Chopin en etkileyici ve yaratı dolu yapıtlarının çoğunu bu dönemde yaratmıştır. Aslında daha dengeli bir yaratılışta olsaydı bu dönemden daha çok yararlanabilir daha çok eser verebilirdi. Ama hem yaratılışı hem de Sand ile olan gerginlikler O nu giderek kırgın ve alıngan bir hale getirdi. 1847 yılında Chopin aile içi bir tartışmaya katılması sonucu Nohant’a gitmedi ve ertesi yıl kesin olarak ayrıldılar. Ve istedikleri halde gururlarının engel olması yüzünden bir daha da barışmadılar.
Ayrılık sonrası Chopin birkaç vals ve mazurka dışında hemen hiç beste yapmadı.
İki yıl sonra Chopin; 17 yıl sonra ise 8 Haziran 1876 da Sand ölmüştür.
Aslında bakınca ne kadar farklı iki uç değil mi?
Bir yanda dönemine göre oldukça sivri tavırları olan iki çocuk annesi bir kadın; diğer tarafta romantikliği kırılganlığı ile dünyanın en güzel piyano eserlerine imza atmış genç bir erkek. Kadın otuzlu yaşlarında ve neredeyse artık ne aradığını ne istediğini biliyor, erkek ise bir çok erkeğin kendini çok da fazla tanımadığı 20 li yaşlarında.

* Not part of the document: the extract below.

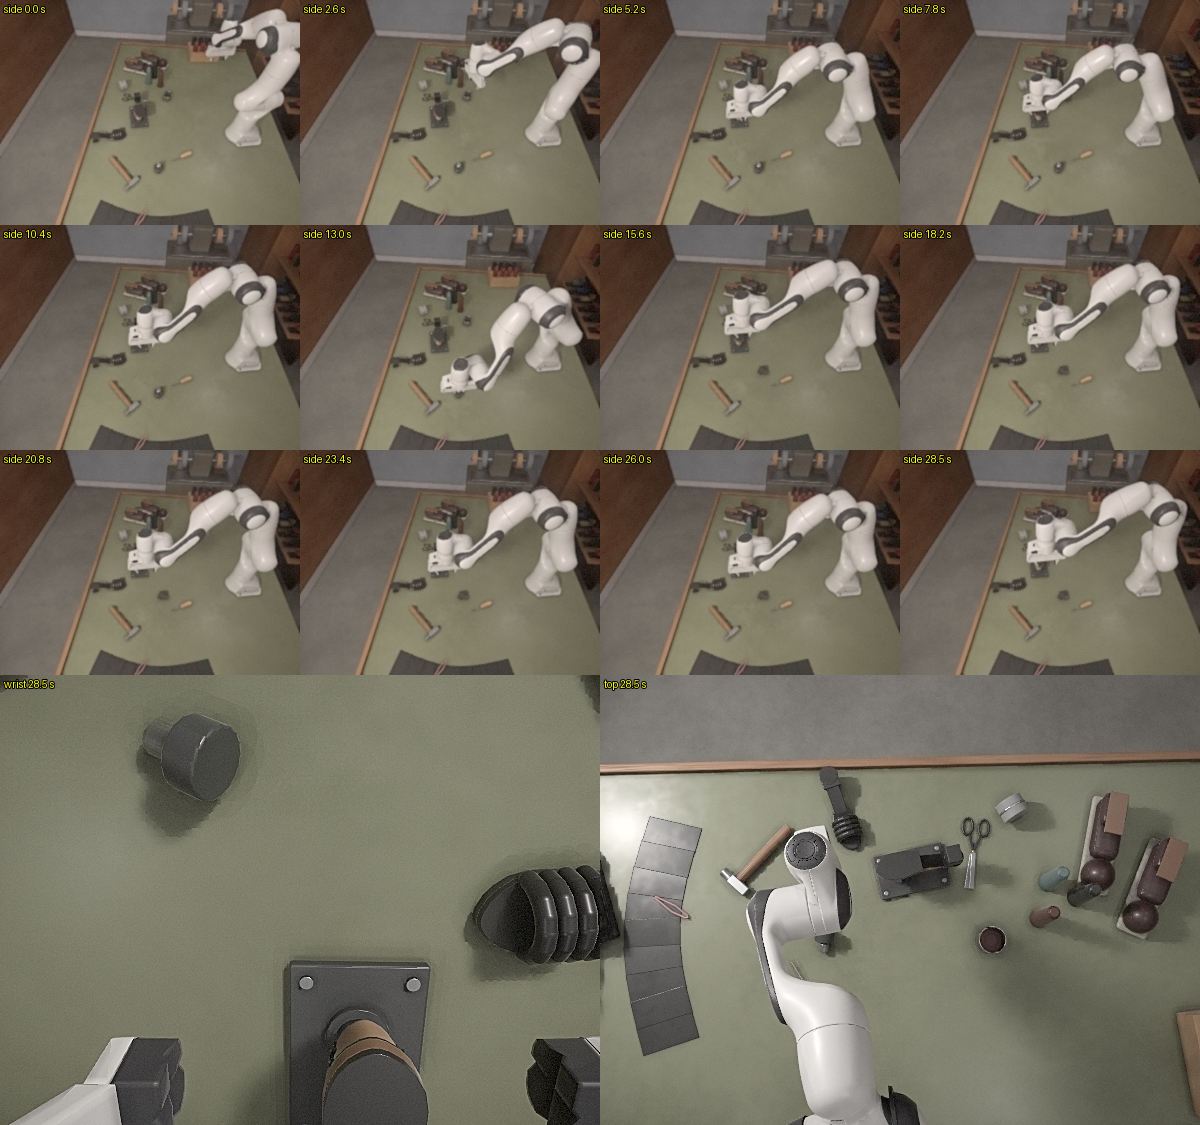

Kadın cesur, erkek ise sanatçı kimliğine rağmen toplum baskılarından ve ailesinin tepkisinden ürküyor önce…
Ama işte aşk önüne katıyor ve sürüklüyor onları; ve o çılgın hoş kadın zaman, zaman bir anne gibi sevdiği adamın iyileşmesini sağlarken; kırılgan çocuk en güzel eserlerini bu güçlü ve zor kadının yanında meydana getiriyor…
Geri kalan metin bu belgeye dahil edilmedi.